La otra cita nocturna de entonces, también estaba cerca de la Universidad (todos los boliches que frecuentábamos con fe de creyentes celebraban su culto en esa “zona roja” de la ciudad. Al que ahora me voy a referir funcionaba sobre Facundo Zuviría apenas pasando las Cuatro Vías. Allí habitualmente se cenaba y se escabiaba -las dos tareas eran importantes-). Y el público mayoritario éramos los estudiantes. Rico el vino, ricas las milanesas y rico el postre de queso con membrillo. Como podrán apreciar mis distinguidos lectores, nos conformábamos con poco. El bar se llamaba o le decían “El Gringo Negro”. Políticamente debería decirse que más que un bar era una emboscada para los desprevenidos parroquianos entre los que me contaba. A primera hora de la noche era visible un retrato enorme de Carlos Gardel colgado en la pared del mostrador. Allí el Morocho se levantaba pintón y sonriente, esclavo de su inmortalidad y ajeno al bullicio de la muchachada. Pero pasadas las doce de la noche, y cuando el local desbordaba de gente, su propietario, el Gringo Negro, practicaba su habitual emboscada: la luz se apagaba apenas unos segundos, y cuando regresaba observábamos asombrados que Carlos Gardel había sido reemplazado por Perón. Es decir, más que reemplazar, lo que hacía este buen señor era dar vuelta el cuadro para que a la sonrisa del Morocho le sucediera la sonrisa del Pocho, lo cual en aquellos años de proscripción era todo un acto de rebelión o de afirmación de una identidad política.

VII

Juro por lo más sagrado, que nunca en mi vida escuché con tanta frecuencia y tanto entusiasmo cantar la Marchita, porque, claro, una porción significativa de la concurrencia al local era peronista, por lo que, apenas el Gringo daba vuelta el cuadro empezaban con la Marcha y a continuación con el famoso “Aeaea aeae, aeaea aeae... San Martín, Rosas, Perón fueron tres cosas divinas/ San Martin, Rosas, Perón, fueron tres cosa divinas, cada uno en su momento... salvaron a la Argentina/... aeaea aeae aeaea aeae...”. Y me cacho en diez.
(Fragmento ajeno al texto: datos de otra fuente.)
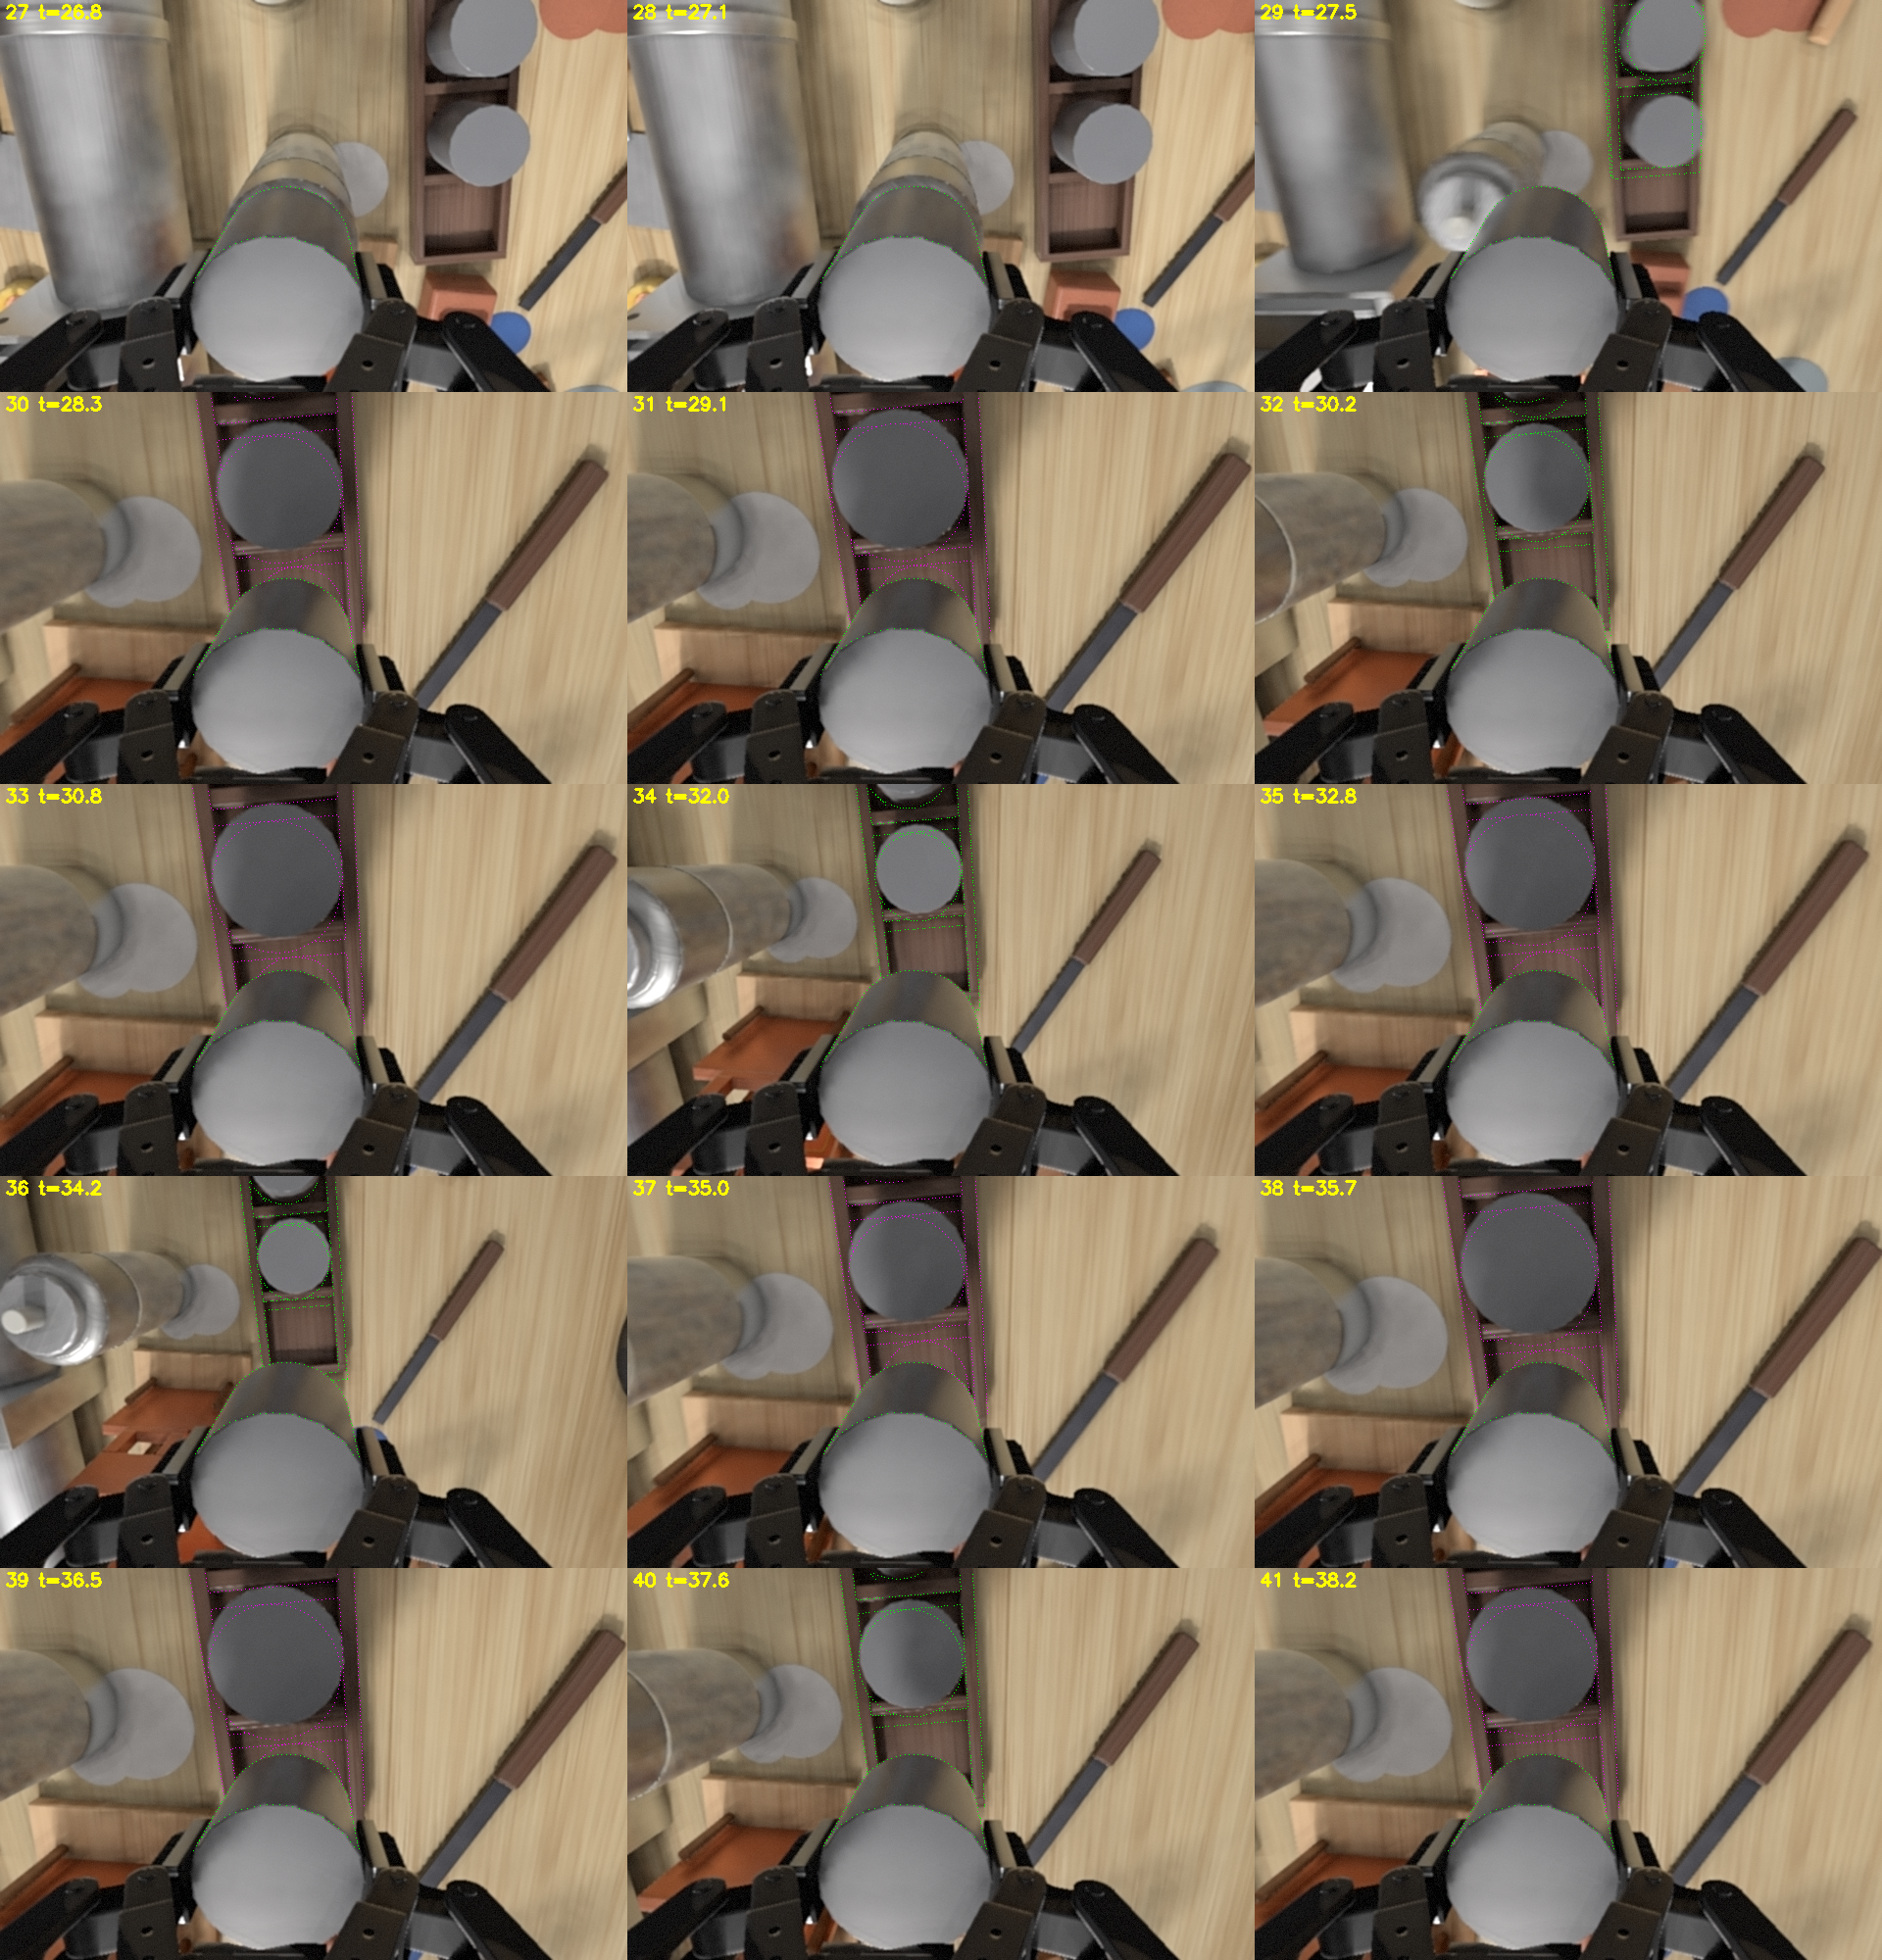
Justo a mí me tocaba atravesar por esos percances, justo yo que desde chiquito, gracias a Dios, siempre fui antiperonista. Y por esas vueltas de la vida me forjé -o me vacunaron- escuchando esos cánticos, al punto que hasta el día de hoy no los puedo borrar de mi memoria. “Cuando Dios hizo a Lanusse estaba jugando al ludo/ cuando Dios hizo a Lanusse estaba jugando al ludo/ y es por eso que le dicen... Alejandro el pelotudo... aeaea aeae, aeaea aeae”. Y uno se quedaba allí, corriendo el riesgo incluso de terminar en cana sin comerla ni beberla, porque uno era un irresponsable, porque el vino era rico, porque las noches entonces eran generosas y acechantes y porque siempre había alguna mujer pelo oscuro, ojos claros, sonrisa tramposa, que mientras cantaba la Marchita, prometía o insinuaba algo. Y porque para bien o para mal, entonces éramos todos amigos. ¿No es así Raúl? ¿No es así Lorenzo? ¿No es así Gringo? ¿No es así Luis? ¿No es así Liliana?